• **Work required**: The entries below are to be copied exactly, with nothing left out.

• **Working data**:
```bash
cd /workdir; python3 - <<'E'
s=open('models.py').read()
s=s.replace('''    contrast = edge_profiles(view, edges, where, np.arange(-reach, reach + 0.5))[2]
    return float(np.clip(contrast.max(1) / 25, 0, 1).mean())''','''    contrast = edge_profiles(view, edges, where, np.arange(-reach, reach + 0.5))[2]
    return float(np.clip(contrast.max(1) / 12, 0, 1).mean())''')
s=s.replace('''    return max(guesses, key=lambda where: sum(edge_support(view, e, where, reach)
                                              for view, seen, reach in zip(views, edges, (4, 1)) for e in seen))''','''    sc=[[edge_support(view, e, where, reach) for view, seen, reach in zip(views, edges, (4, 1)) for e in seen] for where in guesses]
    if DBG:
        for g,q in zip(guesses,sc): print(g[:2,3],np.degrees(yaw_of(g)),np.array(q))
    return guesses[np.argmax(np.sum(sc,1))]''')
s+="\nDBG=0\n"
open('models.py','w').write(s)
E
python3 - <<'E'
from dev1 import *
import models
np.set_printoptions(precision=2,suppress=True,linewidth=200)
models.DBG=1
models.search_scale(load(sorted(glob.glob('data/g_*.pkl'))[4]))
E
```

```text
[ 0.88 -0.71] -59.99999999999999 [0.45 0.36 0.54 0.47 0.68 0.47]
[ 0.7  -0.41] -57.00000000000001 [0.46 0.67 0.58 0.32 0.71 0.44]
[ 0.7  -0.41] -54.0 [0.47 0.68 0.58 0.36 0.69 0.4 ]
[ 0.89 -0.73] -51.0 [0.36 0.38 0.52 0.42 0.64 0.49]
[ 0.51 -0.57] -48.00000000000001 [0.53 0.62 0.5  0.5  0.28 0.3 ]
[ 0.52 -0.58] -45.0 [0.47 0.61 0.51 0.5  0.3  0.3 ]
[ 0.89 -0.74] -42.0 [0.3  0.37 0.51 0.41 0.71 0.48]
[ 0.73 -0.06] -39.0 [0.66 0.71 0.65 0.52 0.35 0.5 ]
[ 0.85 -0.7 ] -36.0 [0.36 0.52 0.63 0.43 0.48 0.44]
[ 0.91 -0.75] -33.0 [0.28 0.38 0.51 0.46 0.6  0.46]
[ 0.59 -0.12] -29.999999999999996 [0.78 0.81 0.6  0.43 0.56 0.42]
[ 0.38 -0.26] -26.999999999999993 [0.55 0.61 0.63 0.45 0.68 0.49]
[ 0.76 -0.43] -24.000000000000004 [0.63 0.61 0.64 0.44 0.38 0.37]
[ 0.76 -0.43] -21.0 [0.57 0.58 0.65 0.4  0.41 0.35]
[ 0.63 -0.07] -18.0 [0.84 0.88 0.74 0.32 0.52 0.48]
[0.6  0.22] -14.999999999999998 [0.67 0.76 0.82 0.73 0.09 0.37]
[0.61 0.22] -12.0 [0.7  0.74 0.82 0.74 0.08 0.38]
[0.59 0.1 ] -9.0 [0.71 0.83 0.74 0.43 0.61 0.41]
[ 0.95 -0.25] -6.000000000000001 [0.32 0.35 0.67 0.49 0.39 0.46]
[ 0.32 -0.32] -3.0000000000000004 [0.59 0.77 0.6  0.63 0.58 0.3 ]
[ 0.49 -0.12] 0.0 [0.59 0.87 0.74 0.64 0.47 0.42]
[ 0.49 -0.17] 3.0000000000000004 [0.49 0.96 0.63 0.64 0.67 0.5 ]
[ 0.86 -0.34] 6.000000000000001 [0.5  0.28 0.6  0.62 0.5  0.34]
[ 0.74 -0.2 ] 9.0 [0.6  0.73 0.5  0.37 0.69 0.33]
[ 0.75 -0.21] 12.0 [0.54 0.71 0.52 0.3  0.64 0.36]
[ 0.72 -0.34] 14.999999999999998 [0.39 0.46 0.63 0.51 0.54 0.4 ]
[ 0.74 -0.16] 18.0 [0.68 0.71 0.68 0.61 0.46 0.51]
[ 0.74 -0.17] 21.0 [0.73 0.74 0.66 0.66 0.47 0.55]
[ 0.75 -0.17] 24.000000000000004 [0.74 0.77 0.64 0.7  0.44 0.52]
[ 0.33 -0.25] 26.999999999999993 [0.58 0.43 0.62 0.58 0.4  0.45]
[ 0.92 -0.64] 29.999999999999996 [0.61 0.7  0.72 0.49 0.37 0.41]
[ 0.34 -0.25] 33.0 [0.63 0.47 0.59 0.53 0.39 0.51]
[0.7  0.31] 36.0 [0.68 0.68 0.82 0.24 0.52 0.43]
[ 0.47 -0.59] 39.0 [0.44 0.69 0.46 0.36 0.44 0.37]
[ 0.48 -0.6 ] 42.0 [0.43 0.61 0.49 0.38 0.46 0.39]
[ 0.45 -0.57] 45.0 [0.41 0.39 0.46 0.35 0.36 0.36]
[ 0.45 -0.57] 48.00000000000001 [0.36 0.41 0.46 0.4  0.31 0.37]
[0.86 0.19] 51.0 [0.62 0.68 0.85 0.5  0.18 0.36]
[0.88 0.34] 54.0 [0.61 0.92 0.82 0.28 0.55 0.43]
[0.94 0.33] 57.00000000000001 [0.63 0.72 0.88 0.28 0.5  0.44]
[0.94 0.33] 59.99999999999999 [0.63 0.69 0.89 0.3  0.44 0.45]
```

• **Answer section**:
```bash
cd /workdir; python3 - <<'E'
s=open('models.py').read()
s=s.replace('''    contrast = edge_profiles(view, edges, where, np.arange(-reach, reach + 0.5))[2]
    return float(np.clip(contrast.max(1) / 25, 0, 1).mean())''','''    contrast = edge_profiles(view, edges, where, np.arange(-reach, reach + 0.5))[2]
    return float(np.clip(contrast.max(1) / 12, 0, 1).mean())''')
s=s.replace('''    return max(guesses, key=lambda where: sum(edge_support(view, e, where, reach)
                                              for view, seen, reach in zip(views, edges, (4, 1)) for e in seen))''','''    sc=[[edge_support(view, e, where, reach) for view, seen, reach in zip(views, edges, (4, 1)) for e in seen] for where in guesses]
    if DBG:
        for g,q in zip(guesses,sc): print(g[:2,3],np.degrees(yaw_of(g)),np.array(q))
    return guesses[np.argmax(np.sum(sc,1))]''')
s+="\nDBG=0\n"
open('models.py','w').write(s)
E
python3 - <<'E'
from dev1 import *
import models
np.set_printoptions(precision=2,suppress=True,linewidth=200)
models.DBG=1
models.search_scale(load(sorted(glob.glob('data/g_*.pkl'))[4]))
E
```

```text
[ 0.88 -0.71] -59.99999999999999 [0.45 0.36 0.54 0.47 0.68 0.47]
[ 0.7  -0.41] -57.00000000000001 [0.46 0.67 0.58 0.32 0.71 0.44]
[ 0.7  -0.41] -54.0 [0.47 0.68 0.58 0.36 0.69 0.4 ]
[ 0.89 -0.73] -51.0 [0.36 0.38 0.52 0.42 0.64 0.49]
[ 0.51 -0.57] -48.00000000000001 [0.53 0.62 0.5  0.5  0.28 0.3 ]
[ 0.52 -0.58] -45.0 [0.47 0.61 0.51 0.5  0.3  0.3 ]
[ 0.89 -0.74] -42.0 [0.3  0.37 0.51 0.41 0.71 0.48]
[ 0.73 -0.06] -39.0 [0.66 0.71 0.65 0.52 0.35 0.5 ]
[ 0.85 -0.7 ] -36.0 [0.36 0.52 0.63 0.43 0.48 0.44]
[ 0.91 -0.75] -33.0 [0.28 0.38 0.51 0.46 0.6  0.46]
[ 0.59 -0.12] -29.999999999999996 [0.78 0.81 0.6  0.43 0.56 0.42]
[ 0.38 -0.26] -26.999999999999993 [0.55 0.61 0.63 0.45 0.68 0.49]
[ 0.76 -0.43] -24.000000000000004 [0.63 0.61 0.64 0.44 0.38 0.37]
[ 0.76 -0.43] -21.0 [0.57 0.58 0.65 0.4  0.41 0.35]
[ 0.63 -0.07] -18.0 [0.84 0.88 0.74 0.32 0.52 0.48]
[0.6  0.22] -14.999999999999998 [0.67 0.76 0.82 0.73 0.09 0.37]
[0.61 0.22] -12.0 [0.7  0.74 0.82 0.74 0.08 0.38]
[0.59 0.1 ] -9.0 [0.71 0.83 0.74 0.43 0.61 0.41]
[ 0.95 -0.25] -6.000000000000001 [0.32 0.35 0.67 0.49 0.39 0.46]
[ 0.32 -0.32] -3.0000000000000004 [0.59 0.77 0.6  0.63 0.58 0.3 ]
[ 0.49 -0.12] 0.0 [0.59 0.87 0.74 0.64 0.47 0.42]
[ 0.49 -0.17] 3.0000000000000004 [0.49 0.96 0.63 0.64 0.67 0.5 ]
[ 0.86 -0.34] 6.000000000000001 [0.5  0.28 0.6  0.62 0.5  0.34]
[ 0.74 -0.2 ] 9.0 [0.6  0.73 0.5  0.37 0.69 0.33]
[ 0.75 -0.21] 12.0 [0.54 0.71 0.52 0.3  0.64 0.36]
[ 0.72 -0.34] 14.999999999999998 [0.39 0.46 0.63 0.51 0.54 0.4 ]
[ 0.74 -0.16] 18.0 [0.68 0.71 0.68 0.61 0.46 0.51]
[ 0.74 -0.17] 21.0 [0.73 0.74 0.66 0.66 0.47 0.55]
[ 0.75 -0.17] 24.000000000000004 [0.74 0.77 0.64 0.7  0.44 0.52]
[ 0.33 -0.25] 26.999999999999993 [0.58 0.43 0.62 0.58 0.4  0.45]
[ 0.92 -0.64] 29.999999999999996 [0.61 0.7  0.72 0.49 0.37 0.41]
[ 0.34 -0.25] 33.0 [0.63 0.47 0.59 0.53 0.39 0.51]
[0.7  0.31] 36.0 [0.68 0.68 0.82 0.24 0.52 0.43]
[ 0.47 -0.59] 39.0 [0.44 0.69 0.46 0.36 0.44 0.37]
[ 0.48 -0.6 ] 42.0 [0.43 0.61 0.49 0.38 0.46 0.39]
[ 0.45 -0.57] 45.0 [0.41 0.39 0.46 0.35 0.36 0.36]
[ 0.45 -0.57] 48.00000000000001 [0.36 0.41 0.46 0.4  0.31 0.37]
[0.86 0.19] 51.0 [0.62 0.68 0.85 0.5  0.18 0.36]
[0.88 0.34] 54.0 [0.61 0.92 0.82 0.28 0.55 0.43]
[0.94 0.33] 57.00000000000001 [0.63 0.72 0.88 0.28 0.5  0.44]
[0.94 0.33] 59.99999999999999 [0.63 0.69 0.89 0.3  0.44 0.45]
```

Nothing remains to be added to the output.